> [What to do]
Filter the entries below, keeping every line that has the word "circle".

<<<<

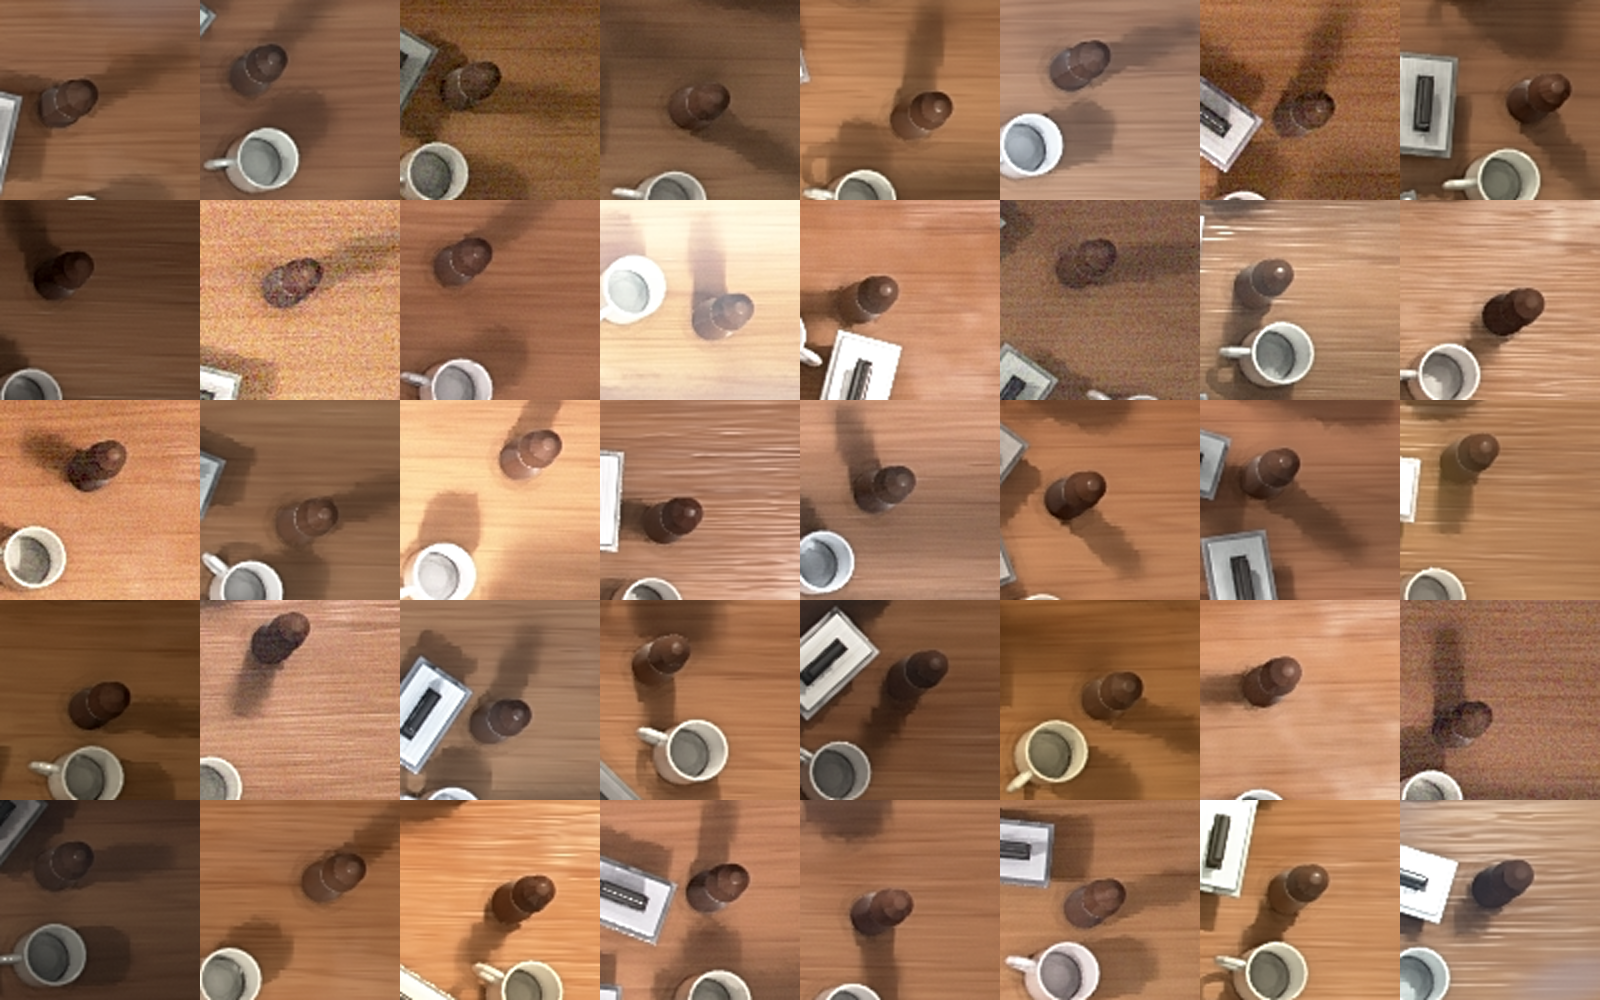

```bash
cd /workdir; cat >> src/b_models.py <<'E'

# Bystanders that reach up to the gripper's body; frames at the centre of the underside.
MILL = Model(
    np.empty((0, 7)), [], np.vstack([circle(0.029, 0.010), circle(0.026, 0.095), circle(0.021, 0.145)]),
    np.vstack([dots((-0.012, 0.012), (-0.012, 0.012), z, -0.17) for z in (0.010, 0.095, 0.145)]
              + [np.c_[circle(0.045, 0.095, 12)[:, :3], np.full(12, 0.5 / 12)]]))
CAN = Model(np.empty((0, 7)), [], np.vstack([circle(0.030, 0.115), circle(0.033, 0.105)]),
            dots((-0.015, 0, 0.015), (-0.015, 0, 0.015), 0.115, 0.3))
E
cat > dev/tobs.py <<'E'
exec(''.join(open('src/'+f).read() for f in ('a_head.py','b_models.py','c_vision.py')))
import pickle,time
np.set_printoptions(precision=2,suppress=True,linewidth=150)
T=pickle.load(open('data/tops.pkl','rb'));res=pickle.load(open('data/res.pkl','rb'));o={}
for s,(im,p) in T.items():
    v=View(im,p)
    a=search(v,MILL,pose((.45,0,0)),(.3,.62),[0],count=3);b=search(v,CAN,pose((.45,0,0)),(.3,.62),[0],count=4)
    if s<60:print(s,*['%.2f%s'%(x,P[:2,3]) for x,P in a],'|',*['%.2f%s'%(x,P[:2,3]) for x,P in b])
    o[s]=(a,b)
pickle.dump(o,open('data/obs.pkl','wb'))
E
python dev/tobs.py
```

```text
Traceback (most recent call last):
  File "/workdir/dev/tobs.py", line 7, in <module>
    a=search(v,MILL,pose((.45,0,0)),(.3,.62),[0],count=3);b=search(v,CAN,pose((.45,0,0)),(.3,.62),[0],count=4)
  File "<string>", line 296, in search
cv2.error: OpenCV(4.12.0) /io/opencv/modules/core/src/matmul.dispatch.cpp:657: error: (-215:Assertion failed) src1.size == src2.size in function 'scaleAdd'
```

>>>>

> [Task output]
    np.empty((0, 7)), [], np.vstack([circle(0.029, 0.010), circle(0.026, 0.095), circle(0.021, 0.145)]),
              + [np.c_[circle(0.045, 0.095, 12)[:, :3], np.full(12, 0.5 / 12)]]))
CAN = Model(np.empty((0, 7)), [], np.vstack([circle(0.030, 0.115), circle(0.033, 0.105)]),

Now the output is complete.